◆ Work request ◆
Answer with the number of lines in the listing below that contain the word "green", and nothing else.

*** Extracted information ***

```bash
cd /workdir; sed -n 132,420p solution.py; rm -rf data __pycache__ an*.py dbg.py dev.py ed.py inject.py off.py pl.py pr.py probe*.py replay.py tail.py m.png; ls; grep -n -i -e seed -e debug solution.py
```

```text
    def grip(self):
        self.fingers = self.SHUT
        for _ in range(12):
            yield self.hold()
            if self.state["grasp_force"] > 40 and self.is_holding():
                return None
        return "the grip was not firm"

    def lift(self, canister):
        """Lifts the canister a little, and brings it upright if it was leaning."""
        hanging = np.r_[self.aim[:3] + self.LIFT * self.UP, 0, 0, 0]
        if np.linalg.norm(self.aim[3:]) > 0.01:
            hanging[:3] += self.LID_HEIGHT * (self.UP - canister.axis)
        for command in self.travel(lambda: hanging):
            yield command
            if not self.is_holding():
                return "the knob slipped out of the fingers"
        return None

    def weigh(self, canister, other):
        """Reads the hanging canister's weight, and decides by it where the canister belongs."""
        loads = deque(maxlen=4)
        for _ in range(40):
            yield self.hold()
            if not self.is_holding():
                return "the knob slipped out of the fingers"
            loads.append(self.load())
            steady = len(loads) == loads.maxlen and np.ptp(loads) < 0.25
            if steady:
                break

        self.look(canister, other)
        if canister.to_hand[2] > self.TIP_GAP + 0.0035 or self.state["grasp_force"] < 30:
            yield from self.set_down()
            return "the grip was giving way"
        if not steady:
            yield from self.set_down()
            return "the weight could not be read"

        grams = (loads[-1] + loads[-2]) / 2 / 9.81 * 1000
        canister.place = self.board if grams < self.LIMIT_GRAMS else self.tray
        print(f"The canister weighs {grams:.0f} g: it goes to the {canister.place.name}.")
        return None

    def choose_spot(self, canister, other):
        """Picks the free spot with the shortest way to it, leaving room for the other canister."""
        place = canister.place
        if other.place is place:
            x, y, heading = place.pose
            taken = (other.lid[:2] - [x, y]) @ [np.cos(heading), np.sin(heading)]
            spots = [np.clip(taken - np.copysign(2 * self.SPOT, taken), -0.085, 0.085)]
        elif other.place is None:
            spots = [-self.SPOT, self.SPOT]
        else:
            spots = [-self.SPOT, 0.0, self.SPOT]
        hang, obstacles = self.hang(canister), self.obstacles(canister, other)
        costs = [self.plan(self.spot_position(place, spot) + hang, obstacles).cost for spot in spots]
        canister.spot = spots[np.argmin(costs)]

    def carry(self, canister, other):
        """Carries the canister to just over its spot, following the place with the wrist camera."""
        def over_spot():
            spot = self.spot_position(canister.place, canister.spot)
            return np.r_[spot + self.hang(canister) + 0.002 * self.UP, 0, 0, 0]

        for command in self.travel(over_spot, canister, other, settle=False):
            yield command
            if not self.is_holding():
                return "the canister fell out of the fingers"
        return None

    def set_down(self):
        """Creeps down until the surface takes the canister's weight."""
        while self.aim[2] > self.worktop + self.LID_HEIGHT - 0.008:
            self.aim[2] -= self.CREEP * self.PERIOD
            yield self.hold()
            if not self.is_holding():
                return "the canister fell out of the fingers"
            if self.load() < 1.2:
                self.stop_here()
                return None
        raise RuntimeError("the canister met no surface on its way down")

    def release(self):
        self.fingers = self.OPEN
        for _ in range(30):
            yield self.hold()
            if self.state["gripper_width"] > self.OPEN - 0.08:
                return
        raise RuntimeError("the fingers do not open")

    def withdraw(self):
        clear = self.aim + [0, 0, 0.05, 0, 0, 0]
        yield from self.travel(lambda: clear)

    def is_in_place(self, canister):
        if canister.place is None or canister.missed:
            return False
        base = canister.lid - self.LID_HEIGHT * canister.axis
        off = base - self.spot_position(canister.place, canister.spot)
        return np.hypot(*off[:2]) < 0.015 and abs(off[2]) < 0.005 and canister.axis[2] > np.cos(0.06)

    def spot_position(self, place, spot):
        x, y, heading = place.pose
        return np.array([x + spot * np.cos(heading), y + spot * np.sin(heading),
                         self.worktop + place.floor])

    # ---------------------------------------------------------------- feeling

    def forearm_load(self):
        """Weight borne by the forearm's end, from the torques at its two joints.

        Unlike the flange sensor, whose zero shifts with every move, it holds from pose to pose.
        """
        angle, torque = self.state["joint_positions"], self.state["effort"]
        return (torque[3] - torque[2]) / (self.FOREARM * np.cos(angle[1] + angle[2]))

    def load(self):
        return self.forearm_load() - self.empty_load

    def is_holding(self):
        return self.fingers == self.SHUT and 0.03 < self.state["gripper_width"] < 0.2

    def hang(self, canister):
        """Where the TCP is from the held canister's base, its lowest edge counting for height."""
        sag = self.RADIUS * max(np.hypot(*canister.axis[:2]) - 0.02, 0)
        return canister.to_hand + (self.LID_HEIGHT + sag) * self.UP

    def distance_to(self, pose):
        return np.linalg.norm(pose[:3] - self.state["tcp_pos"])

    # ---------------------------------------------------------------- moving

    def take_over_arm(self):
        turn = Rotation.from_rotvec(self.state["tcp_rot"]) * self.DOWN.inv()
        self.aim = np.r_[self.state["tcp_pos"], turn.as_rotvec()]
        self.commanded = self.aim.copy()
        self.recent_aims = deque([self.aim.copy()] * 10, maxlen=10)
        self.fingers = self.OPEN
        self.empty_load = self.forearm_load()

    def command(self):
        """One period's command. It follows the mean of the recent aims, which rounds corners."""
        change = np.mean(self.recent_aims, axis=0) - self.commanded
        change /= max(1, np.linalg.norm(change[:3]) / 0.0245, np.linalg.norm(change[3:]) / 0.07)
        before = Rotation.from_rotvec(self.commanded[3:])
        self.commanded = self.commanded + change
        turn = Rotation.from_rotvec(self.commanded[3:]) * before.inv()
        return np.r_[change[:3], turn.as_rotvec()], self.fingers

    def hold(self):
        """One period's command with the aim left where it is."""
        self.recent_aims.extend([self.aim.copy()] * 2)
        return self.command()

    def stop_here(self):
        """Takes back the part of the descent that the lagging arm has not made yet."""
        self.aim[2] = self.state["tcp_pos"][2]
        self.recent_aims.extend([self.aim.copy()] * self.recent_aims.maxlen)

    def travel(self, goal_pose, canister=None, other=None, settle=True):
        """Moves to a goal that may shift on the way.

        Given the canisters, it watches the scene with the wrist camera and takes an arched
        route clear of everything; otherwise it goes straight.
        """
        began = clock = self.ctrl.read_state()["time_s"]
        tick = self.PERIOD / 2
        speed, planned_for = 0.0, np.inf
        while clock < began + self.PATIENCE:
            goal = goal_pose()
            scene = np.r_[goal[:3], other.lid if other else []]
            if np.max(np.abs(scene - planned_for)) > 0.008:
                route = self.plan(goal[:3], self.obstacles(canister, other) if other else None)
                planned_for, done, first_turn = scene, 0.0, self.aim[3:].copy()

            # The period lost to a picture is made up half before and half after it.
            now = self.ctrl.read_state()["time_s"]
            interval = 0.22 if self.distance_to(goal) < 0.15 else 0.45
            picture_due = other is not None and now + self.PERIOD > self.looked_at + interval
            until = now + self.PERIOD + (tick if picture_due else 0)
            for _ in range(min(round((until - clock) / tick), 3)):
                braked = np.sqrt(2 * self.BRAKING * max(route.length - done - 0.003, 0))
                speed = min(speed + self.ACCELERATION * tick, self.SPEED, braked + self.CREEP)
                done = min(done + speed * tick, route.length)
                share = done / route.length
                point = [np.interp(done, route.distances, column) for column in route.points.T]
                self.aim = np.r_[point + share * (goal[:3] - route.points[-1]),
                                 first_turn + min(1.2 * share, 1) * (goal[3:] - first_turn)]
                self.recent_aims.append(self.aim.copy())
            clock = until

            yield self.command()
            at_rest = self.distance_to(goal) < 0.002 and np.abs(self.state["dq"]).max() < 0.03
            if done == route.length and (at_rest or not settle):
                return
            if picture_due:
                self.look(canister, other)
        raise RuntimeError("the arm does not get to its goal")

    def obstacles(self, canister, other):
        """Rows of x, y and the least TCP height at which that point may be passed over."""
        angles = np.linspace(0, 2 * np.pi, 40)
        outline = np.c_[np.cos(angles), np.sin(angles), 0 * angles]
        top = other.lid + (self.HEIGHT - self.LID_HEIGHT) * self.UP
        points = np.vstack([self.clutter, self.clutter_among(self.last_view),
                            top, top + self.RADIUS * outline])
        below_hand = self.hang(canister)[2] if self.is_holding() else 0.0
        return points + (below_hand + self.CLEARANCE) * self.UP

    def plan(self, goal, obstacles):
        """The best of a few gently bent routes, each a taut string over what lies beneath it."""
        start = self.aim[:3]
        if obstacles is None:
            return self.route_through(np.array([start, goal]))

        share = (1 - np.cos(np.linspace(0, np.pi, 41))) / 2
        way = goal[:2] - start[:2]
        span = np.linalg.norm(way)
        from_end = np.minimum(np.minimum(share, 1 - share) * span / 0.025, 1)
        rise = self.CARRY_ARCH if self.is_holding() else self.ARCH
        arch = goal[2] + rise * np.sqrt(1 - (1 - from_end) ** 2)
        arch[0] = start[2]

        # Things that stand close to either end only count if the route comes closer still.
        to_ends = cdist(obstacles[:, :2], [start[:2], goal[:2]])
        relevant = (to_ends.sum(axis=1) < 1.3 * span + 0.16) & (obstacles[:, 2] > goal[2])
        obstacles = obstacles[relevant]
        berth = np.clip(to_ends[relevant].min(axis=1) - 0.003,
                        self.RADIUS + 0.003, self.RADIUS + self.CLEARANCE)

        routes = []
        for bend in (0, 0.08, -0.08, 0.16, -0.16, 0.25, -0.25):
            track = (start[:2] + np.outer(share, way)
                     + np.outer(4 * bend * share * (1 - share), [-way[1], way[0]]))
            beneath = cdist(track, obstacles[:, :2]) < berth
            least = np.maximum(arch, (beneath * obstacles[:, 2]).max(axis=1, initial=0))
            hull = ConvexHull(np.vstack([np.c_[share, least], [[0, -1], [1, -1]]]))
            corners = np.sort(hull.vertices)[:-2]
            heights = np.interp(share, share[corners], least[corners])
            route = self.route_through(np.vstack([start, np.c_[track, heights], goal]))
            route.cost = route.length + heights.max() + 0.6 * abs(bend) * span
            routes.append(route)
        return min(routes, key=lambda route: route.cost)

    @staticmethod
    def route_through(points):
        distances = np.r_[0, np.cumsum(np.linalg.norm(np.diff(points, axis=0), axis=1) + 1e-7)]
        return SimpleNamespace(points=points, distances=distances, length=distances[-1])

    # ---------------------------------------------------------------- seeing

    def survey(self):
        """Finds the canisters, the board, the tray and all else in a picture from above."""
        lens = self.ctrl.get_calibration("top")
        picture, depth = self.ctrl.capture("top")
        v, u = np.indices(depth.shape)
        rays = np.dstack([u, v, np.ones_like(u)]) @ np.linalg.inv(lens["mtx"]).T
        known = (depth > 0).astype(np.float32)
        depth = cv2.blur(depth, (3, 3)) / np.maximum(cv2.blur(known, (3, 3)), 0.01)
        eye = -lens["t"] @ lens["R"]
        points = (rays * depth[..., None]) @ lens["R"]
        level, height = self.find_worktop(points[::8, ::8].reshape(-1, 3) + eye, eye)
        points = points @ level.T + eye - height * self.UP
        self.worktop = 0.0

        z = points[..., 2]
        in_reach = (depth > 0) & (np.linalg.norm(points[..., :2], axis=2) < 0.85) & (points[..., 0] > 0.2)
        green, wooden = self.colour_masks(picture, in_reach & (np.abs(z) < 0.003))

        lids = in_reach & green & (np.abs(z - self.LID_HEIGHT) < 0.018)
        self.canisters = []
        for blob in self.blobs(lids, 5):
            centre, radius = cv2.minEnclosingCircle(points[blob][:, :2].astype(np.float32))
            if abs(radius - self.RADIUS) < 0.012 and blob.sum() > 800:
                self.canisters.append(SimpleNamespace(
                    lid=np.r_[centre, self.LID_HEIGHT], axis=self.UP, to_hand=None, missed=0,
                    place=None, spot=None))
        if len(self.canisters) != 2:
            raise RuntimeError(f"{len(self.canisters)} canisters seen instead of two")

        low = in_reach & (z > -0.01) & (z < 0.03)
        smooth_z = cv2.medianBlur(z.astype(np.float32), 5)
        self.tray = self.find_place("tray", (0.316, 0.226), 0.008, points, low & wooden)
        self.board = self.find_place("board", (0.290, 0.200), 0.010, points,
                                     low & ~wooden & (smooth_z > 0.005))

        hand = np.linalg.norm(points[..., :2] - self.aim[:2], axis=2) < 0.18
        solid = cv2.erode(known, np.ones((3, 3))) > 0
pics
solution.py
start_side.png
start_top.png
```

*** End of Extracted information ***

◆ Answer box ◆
2